Prima di pensare alla linea maginot sarebbe meglio pensare al minutaggio/turnover del giocatore e segnarsi partita per partita i placcaggi subiti/assestati che gli infortuni, salvo casi estremi, non nascono dal nulla; forse l’hanno già pensato ma non so se viene applicato visto le % sopra riportate.
Esatto! Era quello che mi stavo domandando io: La concussion è subita dal placcato perché riceve un placcaggio alto, o dal difensore che placcando con la spalla sbagliata va a prendere una bella botta tra capo e collo?
Più placchi in alto e quindi vi applichi la forza aumento il momento rispetto al baricentro del corpo e quindi l’accelerazione.
basta riportare un po’ indietro le regole e il gioco rallenta, la difesa non è più così fitta e non si fa più a sportellate, ma si gioca a rugby e tutto torna nella norma…
ma forse è meno televisivo
#1500kilipossono bastare… e poi arriviamo pure a 1400…
a chi piace vedre gli scontri tra bufali si guardi il football americano…
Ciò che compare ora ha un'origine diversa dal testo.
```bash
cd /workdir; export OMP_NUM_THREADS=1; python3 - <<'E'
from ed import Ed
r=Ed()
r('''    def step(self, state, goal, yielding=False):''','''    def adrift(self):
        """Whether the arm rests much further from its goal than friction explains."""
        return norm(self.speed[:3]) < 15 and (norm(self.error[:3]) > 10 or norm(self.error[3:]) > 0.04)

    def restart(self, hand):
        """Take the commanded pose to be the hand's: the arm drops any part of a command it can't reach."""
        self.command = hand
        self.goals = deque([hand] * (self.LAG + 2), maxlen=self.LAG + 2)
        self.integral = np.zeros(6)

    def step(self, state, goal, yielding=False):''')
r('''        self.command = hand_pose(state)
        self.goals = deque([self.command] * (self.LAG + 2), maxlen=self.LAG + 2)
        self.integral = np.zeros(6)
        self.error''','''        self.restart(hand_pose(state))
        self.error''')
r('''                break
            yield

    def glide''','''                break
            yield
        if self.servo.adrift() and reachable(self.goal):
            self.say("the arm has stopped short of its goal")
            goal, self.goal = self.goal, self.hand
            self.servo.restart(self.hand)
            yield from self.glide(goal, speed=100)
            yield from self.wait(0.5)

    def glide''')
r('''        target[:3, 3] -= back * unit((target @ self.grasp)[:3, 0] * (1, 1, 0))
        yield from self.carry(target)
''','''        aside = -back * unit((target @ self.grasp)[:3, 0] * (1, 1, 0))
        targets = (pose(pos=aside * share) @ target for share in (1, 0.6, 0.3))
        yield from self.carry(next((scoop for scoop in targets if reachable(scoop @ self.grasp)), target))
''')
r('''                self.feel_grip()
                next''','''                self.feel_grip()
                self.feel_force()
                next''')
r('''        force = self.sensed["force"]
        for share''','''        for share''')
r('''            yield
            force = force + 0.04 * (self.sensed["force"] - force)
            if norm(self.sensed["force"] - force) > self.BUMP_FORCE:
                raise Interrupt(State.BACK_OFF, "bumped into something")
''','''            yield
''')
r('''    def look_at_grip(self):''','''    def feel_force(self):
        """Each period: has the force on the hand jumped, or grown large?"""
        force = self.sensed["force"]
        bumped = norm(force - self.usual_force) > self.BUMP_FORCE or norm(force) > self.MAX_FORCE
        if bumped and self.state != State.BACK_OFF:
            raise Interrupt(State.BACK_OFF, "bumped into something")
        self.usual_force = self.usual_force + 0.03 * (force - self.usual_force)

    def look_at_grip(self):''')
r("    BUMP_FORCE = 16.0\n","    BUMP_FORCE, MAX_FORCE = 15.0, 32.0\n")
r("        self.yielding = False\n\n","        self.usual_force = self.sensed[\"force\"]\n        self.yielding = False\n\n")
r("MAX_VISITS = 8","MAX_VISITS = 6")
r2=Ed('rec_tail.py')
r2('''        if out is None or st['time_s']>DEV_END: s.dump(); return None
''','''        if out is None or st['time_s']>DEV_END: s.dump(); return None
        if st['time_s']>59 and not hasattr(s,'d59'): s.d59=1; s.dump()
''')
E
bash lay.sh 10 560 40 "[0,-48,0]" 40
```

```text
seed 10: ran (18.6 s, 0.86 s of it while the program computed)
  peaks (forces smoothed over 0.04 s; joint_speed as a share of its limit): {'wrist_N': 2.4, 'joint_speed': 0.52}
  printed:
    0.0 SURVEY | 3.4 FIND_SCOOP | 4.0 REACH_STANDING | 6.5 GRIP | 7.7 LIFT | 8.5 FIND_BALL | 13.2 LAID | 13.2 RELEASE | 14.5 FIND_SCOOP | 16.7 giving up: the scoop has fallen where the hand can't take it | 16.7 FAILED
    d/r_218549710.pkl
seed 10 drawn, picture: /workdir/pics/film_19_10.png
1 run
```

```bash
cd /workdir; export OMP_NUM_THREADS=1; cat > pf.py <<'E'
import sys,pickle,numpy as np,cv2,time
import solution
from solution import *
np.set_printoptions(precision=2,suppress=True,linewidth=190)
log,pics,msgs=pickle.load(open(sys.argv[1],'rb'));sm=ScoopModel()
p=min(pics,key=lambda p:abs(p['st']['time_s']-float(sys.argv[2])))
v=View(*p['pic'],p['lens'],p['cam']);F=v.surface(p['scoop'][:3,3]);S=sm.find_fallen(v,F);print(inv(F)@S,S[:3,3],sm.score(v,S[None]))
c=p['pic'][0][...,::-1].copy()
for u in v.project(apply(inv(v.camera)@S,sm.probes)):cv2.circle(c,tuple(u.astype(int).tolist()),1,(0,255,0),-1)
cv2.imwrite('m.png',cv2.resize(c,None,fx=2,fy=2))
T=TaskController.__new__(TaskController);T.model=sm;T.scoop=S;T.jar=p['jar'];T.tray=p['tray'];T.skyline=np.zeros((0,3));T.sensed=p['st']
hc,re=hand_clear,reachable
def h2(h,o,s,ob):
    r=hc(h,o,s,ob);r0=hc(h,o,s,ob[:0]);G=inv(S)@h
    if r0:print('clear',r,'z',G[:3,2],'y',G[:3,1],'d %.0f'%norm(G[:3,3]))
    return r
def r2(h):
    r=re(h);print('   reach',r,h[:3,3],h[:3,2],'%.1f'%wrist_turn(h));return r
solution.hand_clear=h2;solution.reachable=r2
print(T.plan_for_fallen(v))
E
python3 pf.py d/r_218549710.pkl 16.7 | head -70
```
…e se ci fosse lo zampino di Eddie Jones, che dopo la fox vuole togliersi dai piedi i placcaggi ad imbragare irlandesi, ormai marchio di fabbrica del trifoglio? 🙂 😉
argomento interessante e delicato.
La soluzione non è nel mettere il caschetto come nel football amaricano, i dati sui “danni cerebrali” residuati agli ex giocatori di questo sport è spaventoso, negli States non riescono a trovare una soluzione perché il flusso di denaro che gira intorno al football americano è spaventoso, uno spot pubblicitario di pochissimi secondi durante il “Super Bowl” è costosissimo.